Lessor enters into a seven-year lease for equipment with Lessee. Lessor sells and leases the equipment, which is not specialized in nature and is expected to have an alternative use for Lessor at the end of the lease term. Under the lease:

  • Lessor receives annual lease payments of $25,000, with the first one payable at the commencement of the lease and one payment annually at the lease anniversary date thereafter.
  • Lessor expects the residual value of the equipment to be $75,000 at the end of the lease term.
  • Lessee provides an RVG that protects Lessor for the first $35,000 of loss below the estimated residual value at the end of the lease term of $75,000.
  • The equipment has an estimated remaining economic life of nine years, a carrying amount of $150,000 and a fair value of $160,000.
  • Lessor incurred costs of $3,000 for a broker’s commission as a result of obtaining the lease.

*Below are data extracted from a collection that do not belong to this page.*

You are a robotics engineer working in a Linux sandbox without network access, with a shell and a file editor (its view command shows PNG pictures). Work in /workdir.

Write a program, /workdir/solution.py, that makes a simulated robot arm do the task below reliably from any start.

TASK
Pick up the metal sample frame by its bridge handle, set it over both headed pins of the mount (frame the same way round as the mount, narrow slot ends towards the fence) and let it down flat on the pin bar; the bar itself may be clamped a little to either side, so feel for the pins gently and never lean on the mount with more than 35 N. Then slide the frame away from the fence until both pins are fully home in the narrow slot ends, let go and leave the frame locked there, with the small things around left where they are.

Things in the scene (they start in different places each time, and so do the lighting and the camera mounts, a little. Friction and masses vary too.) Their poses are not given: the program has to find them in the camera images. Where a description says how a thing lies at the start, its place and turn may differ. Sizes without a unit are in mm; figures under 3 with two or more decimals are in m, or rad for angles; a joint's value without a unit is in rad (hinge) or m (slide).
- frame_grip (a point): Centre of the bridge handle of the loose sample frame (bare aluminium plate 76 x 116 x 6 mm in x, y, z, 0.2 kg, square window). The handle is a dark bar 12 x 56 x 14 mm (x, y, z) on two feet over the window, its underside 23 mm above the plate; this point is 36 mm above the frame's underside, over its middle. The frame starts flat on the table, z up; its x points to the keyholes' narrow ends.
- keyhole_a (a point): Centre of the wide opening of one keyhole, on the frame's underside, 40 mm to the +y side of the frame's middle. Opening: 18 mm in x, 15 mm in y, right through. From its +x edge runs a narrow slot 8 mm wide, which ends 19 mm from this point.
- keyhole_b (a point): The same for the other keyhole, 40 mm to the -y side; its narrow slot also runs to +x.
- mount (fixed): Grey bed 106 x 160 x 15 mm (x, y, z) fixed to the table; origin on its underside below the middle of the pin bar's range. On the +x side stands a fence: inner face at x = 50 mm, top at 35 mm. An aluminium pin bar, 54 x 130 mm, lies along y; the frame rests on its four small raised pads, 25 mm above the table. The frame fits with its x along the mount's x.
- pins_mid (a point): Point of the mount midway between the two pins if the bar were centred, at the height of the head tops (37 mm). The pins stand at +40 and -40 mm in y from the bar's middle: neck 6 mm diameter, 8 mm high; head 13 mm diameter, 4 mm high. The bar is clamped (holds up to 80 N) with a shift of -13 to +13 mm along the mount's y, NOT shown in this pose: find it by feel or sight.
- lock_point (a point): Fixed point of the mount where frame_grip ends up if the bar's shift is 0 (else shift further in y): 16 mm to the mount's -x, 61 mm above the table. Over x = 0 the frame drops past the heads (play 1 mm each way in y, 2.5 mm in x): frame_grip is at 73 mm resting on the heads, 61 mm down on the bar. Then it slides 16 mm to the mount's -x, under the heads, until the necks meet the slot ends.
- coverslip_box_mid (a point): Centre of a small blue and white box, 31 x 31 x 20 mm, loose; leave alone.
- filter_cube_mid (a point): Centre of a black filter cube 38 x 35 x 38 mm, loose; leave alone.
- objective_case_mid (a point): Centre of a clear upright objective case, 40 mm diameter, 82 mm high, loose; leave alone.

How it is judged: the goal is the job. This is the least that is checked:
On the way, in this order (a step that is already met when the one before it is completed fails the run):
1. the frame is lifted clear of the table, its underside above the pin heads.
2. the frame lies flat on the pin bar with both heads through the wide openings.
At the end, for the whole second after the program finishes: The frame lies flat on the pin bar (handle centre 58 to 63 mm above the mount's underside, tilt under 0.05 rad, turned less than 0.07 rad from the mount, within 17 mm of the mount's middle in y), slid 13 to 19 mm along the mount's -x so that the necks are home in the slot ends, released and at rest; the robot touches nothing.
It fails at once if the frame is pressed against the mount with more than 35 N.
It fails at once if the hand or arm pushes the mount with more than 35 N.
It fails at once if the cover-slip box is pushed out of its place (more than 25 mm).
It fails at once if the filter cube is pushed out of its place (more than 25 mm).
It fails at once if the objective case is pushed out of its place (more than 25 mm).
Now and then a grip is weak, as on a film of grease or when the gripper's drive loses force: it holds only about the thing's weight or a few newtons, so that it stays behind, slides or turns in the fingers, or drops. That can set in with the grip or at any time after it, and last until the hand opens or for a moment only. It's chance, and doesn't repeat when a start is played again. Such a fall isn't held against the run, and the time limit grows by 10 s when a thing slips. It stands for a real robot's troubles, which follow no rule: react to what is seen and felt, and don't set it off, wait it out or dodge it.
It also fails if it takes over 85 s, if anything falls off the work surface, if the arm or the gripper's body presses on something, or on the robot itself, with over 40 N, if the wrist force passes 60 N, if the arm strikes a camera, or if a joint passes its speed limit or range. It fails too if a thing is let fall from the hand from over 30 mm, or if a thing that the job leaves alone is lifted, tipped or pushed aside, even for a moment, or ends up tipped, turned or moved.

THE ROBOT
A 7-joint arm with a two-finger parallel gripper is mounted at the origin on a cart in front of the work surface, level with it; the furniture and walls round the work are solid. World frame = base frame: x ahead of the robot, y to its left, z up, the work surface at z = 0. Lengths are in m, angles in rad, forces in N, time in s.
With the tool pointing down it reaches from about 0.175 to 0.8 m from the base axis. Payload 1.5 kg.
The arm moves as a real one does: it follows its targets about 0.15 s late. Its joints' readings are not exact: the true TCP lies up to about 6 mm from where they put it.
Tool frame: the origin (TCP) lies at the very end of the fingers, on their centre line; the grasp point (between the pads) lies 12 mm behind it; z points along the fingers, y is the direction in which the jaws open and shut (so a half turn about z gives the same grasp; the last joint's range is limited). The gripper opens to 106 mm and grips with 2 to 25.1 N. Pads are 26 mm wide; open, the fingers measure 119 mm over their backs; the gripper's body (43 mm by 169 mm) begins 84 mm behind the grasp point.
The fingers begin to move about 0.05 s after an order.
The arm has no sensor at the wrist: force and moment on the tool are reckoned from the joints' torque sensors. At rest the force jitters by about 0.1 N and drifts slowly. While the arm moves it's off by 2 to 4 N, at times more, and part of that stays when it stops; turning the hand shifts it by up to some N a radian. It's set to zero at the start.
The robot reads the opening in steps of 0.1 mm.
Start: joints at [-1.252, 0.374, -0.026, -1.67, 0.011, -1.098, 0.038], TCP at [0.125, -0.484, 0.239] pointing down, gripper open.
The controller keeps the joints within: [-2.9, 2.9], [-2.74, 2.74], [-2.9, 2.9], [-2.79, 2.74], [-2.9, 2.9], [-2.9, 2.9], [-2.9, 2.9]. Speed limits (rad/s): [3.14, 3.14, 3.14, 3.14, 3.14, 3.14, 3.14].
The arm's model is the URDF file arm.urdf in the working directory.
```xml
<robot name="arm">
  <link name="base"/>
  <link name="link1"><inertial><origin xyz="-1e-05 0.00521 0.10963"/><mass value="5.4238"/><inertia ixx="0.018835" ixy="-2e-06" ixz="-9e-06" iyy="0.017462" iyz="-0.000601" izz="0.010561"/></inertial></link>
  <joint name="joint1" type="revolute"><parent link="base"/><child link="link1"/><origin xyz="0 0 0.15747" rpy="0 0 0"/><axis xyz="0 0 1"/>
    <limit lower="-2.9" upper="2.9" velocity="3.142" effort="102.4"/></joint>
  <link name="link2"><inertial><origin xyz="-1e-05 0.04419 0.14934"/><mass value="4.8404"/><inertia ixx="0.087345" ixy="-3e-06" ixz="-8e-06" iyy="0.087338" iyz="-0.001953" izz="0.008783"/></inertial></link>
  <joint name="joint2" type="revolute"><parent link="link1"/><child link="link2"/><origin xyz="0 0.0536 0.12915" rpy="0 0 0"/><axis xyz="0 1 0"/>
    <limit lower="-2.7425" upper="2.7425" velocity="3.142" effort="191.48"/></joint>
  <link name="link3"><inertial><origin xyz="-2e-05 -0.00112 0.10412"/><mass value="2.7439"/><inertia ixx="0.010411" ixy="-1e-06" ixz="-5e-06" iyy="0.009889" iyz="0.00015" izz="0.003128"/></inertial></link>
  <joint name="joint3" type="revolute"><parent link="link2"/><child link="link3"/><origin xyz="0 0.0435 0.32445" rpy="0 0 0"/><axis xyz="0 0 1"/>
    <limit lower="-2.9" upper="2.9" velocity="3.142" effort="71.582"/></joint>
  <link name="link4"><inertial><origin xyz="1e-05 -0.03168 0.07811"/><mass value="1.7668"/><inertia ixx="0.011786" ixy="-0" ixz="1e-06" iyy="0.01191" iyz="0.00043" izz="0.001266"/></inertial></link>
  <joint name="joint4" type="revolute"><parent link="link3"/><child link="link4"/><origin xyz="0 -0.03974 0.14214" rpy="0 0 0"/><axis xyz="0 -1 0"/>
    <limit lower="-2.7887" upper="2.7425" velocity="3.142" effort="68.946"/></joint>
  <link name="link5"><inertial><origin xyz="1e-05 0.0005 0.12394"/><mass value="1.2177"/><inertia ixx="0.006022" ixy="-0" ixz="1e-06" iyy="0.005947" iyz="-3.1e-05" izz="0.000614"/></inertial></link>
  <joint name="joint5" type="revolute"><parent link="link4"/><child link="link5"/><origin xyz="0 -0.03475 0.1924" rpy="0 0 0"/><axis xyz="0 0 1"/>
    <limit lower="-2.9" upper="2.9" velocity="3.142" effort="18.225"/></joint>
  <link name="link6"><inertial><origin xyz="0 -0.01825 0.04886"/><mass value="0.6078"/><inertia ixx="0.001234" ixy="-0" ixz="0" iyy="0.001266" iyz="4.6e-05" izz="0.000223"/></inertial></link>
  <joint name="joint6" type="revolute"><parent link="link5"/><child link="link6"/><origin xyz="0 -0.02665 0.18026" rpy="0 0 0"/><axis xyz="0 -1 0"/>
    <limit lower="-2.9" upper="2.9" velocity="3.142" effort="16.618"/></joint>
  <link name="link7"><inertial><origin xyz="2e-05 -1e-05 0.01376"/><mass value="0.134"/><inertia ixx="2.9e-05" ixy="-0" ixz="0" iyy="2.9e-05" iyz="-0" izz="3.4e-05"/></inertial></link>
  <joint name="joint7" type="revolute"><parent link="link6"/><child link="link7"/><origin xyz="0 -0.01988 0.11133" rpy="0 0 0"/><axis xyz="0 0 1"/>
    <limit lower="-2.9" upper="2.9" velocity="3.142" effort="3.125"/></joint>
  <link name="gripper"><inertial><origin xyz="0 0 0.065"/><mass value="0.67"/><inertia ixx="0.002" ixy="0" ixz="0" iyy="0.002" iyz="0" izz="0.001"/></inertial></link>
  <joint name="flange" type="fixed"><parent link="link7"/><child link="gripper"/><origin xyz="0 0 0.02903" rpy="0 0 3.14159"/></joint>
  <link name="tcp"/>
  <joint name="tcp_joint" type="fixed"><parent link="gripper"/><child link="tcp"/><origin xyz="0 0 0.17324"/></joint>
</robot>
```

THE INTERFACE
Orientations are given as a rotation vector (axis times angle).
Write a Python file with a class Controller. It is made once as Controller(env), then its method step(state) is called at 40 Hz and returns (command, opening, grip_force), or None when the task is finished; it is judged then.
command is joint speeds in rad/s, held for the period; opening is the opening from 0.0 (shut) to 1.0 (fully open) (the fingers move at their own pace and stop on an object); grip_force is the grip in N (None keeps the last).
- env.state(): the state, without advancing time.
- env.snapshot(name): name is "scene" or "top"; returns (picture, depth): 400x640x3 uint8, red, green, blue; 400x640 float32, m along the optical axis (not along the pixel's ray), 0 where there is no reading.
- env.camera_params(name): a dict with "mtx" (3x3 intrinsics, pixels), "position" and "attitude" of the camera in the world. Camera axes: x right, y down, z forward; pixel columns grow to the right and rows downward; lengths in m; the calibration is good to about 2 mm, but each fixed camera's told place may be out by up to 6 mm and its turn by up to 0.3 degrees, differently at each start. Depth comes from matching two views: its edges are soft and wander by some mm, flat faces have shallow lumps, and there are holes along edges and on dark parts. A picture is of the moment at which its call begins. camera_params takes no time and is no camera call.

These costs qualify as initial direct costs.
  • The lease does not transfer ownership of the underlying asset to Lessee at the end of the lease term or contain an option for Lessee to purchase the equipment.

At lease commencement, Lessor concludes that it is probable that it will collect the lease payments and any amount probable of being owed under the RVG provided by Lessee.

  • How should Lessor classify this lease?
  • Prepare the journal entries at the time of the lease commencement and for Years 1 and 2 of the lease term.